Asked about when he thinks he will hit that peak top form, Froome answered frankly, “It’s impossible to say.
“I’m just following the process right now, I can’t put a time on it. My body’s had the time off from the crash and then I had the lock-down as well which lengthened the time away from top-level racing.
“It’s a long, old journey getting back. But the team are being fantastic in supporting me and in the meantime I’m getting to know my teammates and fitting in the groove. It’s a great bunch of guys,” Froome said.
"Naturally, I’d love to be ready for the Tour de France, but I’ve just got to follow the process and keep doing what we can.”
The Volta a Catalunya, as a race he first did way back in 2010 and which very often uses the same climbs in the Pyrenees, serves as a useful reference point in that process, he agreed.
“One hundred per cent. There’s a couple of new climbs this time round but always useful to keep using these races to find new measuring points. But you keep cracking on.”
He will return to altitude once more in the Canary Islands after Catalunya, Froome confirmed, joking that he’d been there so much, “it’s definitely becoming a second home these days.”

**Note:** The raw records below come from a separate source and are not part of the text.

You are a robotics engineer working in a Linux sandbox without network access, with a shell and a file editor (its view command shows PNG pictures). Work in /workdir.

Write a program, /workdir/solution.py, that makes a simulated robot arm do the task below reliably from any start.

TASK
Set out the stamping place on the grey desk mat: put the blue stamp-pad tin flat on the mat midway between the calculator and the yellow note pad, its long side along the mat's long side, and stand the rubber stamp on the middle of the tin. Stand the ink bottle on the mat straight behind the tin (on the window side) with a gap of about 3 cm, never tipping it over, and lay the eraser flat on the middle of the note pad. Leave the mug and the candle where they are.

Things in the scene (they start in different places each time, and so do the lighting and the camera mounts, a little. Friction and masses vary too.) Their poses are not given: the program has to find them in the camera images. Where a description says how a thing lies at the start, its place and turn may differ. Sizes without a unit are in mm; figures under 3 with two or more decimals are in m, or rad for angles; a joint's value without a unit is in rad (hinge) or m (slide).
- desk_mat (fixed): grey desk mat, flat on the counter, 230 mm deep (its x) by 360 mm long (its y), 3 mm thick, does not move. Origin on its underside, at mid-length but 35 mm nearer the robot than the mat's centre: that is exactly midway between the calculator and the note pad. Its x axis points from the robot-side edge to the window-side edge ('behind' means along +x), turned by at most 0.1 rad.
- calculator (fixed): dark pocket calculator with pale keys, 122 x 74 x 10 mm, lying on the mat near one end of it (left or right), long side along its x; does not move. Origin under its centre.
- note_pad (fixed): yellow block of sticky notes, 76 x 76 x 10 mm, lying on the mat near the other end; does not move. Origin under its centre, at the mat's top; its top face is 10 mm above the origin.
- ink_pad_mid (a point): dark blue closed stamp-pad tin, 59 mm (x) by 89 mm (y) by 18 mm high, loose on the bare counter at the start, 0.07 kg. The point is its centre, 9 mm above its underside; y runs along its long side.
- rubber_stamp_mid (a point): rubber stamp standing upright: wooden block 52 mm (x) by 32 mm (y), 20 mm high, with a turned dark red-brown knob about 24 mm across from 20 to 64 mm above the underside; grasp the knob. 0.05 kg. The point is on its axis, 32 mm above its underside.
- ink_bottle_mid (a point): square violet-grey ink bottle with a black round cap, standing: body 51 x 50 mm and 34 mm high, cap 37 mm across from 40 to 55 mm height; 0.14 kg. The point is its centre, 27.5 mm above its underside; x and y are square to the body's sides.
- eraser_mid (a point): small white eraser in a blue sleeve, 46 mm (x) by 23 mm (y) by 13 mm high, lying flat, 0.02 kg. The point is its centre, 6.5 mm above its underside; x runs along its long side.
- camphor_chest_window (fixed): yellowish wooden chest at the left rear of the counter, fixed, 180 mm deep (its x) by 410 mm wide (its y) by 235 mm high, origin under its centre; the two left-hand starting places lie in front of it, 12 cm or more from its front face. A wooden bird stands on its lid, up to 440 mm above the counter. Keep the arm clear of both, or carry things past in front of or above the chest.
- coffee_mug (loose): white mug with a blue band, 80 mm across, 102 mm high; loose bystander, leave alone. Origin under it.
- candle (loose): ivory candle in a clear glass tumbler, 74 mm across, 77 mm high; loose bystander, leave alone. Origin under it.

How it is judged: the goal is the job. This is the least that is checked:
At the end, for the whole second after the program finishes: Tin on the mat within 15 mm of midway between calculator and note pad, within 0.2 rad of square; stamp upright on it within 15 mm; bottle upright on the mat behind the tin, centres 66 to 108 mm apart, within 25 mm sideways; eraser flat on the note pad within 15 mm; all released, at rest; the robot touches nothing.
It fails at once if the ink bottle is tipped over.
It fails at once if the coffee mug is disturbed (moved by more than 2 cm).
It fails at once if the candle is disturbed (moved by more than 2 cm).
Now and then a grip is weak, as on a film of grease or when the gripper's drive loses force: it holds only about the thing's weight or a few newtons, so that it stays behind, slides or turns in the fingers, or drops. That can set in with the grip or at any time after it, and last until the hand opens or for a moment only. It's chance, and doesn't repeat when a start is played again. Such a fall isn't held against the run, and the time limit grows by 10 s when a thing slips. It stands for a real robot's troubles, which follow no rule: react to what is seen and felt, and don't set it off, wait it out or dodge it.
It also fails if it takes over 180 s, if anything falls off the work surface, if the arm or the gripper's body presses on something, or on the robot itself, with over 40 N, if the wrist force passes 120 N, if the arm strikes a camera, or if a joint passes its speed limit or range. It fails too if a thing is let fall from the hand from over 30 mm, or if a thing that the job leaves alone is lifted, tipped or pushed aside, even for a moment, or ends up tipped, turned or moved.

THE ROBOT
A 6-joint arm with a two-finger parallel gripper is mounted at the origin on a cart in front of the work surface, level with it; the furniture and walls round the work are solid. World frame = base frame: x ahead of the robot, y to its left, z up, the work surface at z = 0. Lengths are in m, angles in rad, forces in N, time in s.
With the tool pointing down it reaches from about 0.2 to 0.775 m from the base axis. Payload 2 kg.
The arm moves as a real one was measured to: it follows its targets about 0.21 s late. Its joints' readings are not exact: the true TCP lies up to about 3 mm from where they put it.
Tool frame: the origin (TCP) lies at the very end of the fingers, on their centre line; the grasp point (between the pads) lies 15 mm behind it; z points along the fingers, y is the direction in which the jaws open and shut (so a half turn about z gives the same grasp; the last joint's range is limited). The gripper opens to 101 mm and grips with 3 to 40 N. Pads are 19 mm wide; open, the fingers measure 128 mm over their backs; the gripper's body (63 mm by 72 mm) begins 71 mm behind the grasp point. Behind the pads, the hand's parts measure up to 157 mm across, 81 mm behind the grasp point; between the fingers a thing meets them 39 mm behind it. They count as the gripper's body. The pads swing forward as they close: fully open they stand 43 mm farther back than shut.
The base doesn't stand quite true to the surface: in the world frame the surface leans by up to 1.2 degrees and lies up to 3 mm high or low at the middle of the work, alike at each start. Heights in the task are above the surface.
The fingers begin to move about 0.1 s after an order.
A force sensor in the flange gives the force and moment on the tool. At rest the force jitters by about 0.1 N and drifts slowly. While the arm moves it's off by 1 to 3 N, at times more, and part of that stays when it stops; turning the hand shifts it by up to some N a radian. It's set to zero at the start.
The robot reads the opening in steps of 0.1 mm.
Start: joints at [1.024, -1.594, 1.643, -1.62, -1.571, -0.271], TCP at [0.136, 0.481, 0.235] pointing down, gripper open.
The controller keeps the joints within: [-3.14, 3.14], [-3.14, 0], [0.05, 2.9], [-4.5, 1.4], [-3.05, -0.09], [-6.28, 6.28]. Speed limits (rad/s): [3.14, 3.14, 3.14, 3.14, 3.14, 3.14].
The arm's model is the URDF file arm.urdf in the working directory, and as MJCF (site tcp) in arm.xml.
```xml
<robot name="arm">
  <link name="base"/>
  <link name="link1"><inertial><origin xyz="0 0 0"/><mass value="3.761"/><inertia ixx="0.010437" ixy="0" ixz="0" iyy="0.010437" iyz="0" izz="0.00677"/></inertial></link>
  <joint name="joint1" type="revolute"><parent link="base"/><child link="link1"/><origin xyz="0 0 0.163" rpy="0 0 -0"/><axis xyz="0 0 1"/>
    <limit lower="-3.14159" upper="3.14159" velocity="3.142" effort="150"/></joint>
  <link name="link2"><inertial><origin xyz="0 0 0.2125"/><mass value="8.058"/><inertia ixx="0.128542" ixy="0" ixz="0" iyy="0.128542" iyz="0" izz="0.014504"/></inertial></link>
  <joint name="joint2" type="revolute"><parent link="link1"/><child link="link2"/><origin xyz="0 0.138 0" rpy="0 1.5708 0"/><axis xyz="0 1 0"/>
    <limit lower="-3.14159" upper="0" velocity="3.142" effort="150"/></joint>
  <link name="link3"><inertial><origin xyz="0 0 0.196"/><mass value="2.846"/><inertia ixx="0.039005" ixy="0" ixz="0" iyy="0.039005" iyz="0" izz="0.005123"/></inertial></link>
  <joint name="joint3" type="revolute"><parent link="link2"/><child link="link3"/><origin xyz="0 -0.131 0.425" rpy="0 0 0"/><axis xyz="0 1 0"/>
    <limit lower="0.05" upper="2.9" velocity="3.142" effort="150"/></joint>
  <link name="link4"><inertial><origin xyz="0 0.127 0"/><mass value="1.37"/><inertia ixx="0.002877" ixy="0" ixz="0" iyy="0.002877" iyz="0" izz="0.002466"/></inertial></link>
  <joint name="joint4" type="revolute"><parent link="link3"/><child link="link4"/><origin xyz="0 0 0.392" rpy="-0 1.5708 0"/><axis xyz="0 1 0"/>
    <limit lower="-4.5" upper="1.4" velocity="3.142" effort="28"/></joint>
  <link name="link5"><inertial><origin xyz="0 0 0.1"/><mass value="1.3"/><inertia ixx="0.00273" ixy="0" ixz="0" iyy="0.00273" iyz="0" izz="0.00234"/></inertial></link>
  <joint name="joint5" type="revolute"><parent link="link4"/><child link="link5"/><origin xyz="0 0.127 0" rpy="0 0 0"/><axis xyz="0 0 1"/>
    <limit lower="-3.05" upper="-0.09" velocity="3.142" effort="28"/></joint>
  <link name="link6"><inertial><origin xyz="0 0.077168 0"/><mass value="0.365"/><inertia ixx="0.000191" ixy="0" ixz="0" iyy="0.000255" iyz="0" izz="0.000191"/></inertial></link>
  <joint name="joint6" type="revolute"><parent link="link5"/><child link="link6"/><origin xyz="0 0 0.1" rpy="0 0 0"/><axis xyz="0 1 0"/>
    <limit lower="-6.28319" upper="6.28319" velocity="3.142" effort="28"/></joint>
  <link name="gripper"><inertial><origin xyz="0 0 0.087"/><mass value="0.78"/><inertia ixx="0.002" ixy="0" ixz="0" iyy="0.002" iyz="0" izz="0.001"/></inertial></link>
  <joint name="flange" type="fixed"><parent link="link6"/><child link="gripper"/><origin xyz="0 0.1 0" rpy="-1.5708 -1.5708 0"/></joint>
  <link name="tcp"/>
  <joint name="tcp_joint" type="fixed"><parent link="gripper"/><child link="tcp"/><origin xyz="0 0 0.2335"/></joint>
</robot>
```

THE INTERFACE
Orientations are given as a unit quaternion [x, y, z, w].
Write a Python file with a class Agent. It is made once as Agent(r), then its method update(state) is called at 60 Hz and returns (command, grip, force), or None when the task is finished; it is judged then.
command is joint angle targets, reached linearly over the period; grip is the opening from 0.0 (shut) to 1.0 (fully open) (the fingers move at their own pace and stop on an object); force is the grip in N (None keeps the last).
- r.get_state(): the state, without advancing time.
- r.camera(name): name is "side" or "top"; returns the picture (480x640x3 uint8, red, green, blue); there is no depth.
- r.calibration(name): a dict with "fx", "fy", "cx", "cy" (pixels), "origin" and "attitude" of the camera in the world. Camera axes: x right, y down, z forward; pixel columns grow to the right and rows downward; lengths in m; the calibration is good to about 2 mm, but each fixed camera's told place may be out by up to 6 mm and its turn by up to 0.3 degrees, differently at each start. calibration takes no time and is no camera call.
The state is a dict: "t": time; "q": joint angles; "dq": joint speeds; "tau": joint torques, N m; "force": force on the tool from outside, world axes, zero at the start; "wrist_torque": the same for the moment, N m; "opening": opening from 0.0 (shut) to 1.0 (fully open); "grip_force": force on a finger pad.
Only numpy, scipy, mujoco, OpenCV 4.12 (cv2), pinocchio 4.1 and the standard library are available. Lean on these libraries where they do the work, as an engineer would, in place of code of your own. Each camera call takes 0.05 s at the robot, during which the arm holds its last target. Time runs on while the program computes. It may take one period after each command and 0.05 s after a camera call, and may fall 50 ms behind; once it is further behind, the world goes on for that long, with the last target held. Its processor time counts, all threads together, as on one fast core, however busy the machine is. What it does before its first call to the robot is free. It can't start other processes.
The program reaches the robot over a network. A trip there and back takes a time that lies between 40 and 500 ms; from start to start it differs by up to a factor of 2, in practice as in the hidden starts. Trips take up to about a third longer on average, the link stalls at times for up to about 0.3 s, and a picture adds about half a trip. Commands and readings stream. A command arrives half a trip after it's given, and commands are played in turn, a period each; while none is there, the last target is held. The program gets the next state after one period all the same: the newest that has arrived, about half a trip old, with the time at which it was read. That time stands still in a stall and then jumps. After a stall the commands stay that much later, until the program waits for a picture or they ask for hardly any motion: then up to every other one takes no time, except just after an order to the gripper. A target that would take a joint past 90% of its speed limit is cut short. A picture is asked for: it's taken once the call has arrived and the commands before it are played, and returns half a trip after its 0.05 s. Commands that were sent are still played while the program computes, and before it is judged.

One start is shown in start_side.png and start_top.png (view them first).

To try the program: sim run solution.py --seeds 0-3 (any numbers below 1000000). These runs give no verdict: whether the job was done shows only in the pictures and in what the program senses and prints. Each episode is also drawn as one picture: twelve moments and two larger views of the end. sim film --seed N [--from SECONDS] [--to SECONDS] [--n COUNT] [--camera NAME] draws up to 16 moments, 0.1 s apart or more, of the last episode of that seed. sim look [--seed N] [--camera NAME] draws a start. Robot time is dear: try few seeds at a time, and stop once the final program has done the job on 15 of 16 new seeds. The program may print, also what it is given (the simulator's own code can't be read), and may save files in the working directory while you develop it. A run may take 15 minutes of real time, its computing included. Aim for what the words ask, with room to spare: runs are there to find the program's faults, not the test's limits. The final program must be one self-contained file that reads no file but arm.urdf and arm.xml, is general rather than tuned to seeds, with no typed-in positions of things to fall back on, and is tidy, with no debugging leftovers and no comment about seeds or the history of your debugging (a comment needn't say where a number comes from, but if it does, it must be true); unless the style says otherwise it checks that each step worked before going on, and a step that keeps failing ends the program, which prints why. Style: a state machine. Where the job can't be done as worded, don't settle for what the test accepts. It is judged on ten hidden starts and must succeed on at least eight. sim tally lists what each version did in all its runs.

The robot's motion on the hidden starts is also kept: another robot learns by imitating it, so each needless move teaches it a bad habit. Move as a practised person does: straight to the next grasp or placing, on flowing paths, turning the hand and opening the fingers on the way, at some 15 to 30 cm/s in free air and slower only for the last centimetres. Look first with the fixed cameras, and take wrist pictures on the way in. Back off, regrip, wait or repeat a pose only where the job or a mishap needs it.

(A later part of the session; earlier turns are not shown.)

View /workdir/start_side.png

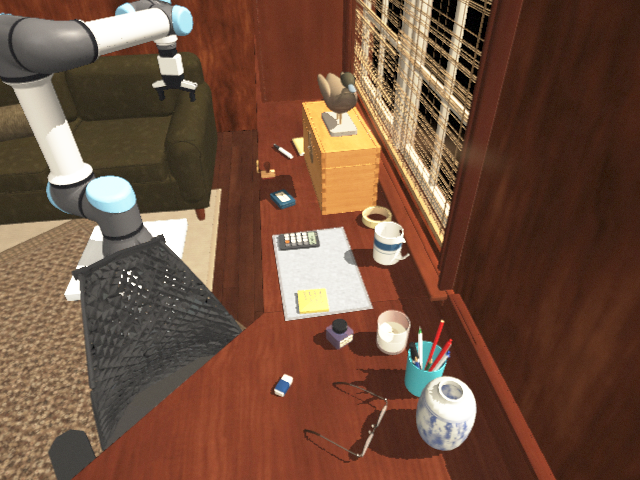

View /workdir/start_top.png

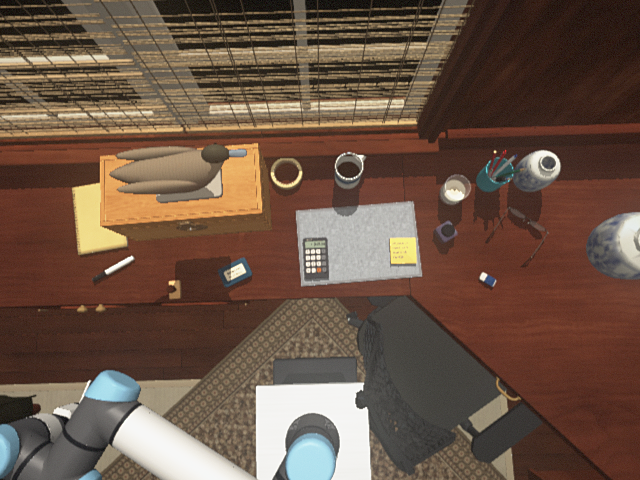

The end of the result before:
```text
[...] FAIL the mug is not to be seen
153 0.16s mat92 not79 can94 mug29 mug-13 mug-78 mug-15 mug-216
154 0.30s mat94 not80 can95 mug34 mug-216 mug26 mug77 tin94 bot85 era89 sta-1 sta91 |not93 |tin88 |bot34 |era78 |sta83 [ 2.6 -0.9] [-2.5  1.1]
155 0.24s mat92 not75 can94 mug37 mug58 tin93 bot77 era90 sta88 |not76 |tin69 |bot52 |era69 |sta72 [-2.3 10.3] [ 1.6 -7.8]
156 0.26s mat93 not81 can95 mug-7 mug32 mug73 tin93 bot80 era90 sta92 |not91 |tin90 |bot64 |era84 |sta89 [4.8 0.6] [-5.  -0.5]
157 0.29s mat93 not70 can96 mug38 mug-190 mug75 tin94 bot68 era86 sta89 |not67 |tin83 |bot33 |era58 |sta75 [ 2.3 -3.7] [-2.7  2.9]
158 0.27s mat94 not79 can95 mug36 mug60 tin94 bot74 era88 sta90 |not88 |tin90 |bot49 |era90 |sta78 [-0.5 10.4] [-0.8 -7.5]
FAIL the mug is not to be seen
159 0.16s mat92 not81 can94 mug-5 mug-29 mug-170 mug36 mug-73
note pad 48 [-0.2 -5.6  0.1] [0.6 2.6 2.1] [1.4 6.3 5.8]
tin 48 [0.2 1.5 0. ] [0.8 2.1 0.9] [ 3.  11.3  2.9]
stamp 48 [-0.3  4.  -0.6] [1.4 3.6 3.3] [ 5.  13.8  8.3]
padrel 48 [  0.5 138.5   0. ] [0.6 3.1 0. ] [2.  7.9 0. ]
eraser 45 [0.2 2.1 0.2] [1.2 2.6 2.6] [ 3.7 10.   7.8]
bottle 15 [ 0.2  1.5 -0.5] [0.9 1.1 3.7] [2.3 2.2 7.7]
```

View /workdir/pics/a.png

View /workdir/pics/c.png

He commented on what exactly needs to be confirmed that his progress is moving forwards. “There are a lot of metrics we’re looking at. Power numbers - we’re looking to try to get to previous targets, setting myself goals within the different spaces five minutes, 10 minutes, 20 minutes and getting closer and closer to those goals. So that’s the process on the bike.
“Away from the bike, I’m still doing a lot of work there, still making tweaks, adjustments, working on things that are not as strong as they were before. It’s all part of the process now. Taking it one week at a time.”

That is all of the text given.